Applejack leaned across the center console of her truck, and dropped a bundle into Twilight’s lap. Even with the heater cranked up to full blast, the Princess’ knees knocked against each other beyond the meager warmth of her skirt.

“Keep it, Twi. Somethin’ to ‘member us by.” Twilight unfurled the bundle, exposing an old, weathered winter jacket; a well loved, well used collection of leather and wool. Applejack’s name was embroidered into the left breast, clearly the ancient work of a teenage Rarity, the excellent craftsmanship notable even beyond the well-crafted coat.

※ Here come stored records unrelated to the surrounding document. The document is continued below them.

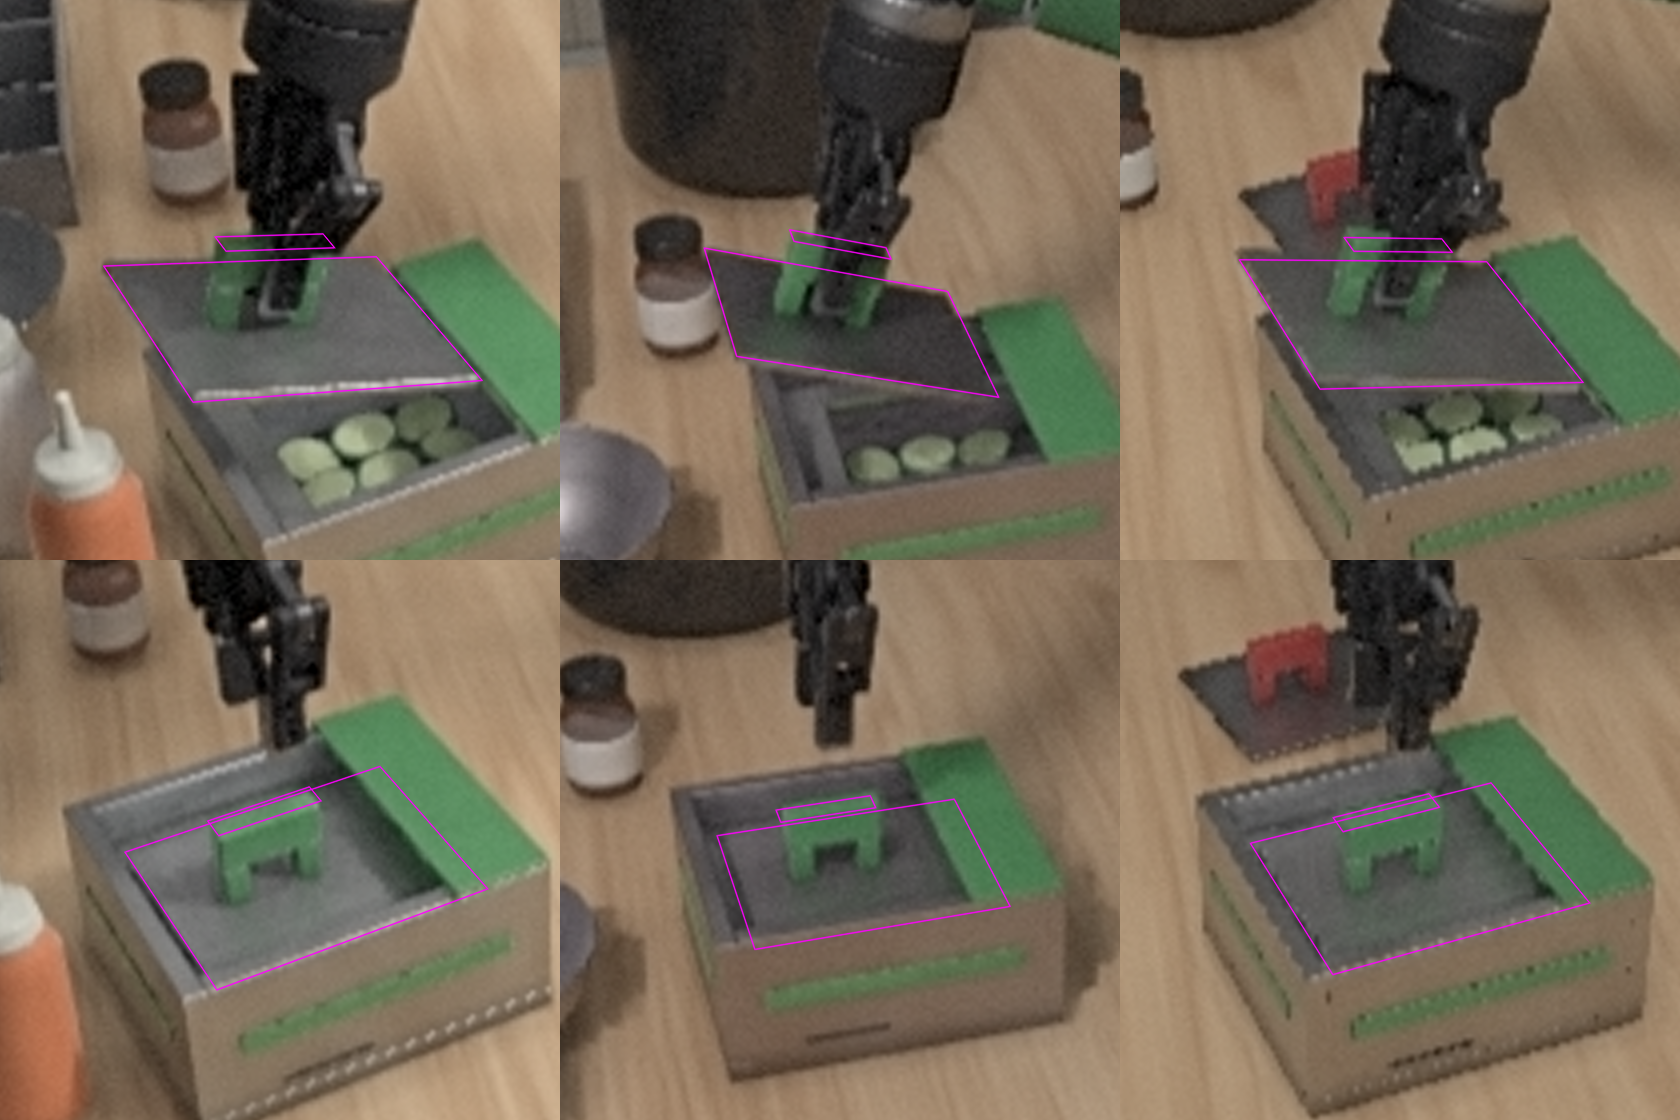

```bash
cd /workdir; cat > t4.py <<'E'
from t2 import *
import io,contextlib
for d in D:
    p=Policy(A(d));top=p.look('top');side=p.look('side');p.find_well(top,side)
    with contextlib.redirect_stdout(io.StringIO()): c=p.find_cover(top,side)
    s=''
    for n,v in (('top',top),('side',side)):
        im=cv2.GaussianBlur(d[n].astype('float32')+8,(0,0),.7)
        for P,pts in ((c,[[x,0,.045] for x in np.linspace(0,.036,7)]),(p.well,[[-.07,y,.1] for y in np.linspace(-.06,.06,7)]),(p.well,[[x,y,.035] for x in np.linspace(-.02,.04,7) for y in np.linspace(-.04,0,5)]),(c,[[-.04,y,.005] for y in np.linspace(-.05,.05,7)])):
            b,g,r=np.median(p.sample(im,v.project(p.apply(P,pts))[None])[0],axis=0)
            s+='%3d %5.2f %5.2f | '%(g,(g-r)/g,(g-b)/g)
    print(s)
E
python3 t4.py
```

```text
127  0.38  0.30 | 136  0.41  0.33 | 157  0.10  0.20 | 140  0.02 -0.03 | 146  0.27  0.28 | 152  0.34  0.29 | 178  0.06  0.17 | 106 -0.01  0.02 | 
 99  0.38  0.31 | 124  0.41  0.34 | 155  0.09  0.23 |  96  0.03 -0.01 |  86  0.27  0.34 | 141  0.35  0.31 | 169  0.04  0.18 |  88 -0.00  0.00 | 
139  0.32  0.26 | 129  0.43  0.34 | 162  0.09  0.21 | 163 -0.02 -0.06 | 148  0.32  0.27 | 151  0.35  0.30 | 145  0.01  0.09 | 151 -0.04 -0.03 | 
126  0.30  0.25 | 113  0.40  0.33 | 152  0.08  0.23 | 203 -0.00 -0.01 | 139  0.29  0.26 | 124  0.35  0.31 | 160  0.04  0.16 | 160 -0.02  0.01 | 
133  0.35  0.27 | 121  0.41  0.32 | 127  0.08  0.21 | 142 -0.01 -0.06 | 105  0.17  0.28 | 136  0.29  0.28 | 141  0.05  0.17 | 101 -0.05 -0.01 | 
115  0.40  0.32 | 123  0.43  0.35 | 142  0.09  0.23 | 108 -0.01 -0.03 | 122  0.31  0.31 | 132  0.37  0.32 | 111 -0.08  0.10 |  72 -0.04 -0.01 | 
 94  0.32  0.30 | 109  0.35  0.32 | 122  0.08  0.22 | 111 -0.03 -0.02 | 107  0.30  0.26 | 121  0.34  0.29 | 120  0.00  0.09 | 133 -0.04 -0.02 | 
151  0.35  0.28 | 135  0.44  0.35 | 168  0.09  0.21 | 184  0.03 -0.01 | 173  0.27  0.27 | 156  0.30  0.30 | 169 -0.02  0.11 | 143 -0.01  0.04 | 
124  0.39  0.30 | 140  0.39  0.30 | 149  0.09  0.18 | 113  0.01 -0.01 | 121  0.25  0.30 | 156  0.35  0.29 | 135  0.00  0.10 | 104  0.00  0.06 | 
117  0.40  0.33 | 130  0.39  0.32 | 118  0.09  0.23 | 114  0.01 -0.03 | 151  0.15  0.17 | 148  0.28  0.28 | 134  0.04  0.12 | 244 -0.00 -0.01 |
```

Twilight threw the coat over her shoulder, quickly zipping the jacket to her chin and slipping her hands immediately into the thick pockets. They brushed against something hard, and Twilight set a small framed photograph on her lap. She smiled slightly, shooting a glance over to the driver’s seat. It was the picture they took last time she came across. Pinkie, Rarity, AJ, Dash, Fluttershy, Sunset… the other Twilight, looking very confused. All together, all happy.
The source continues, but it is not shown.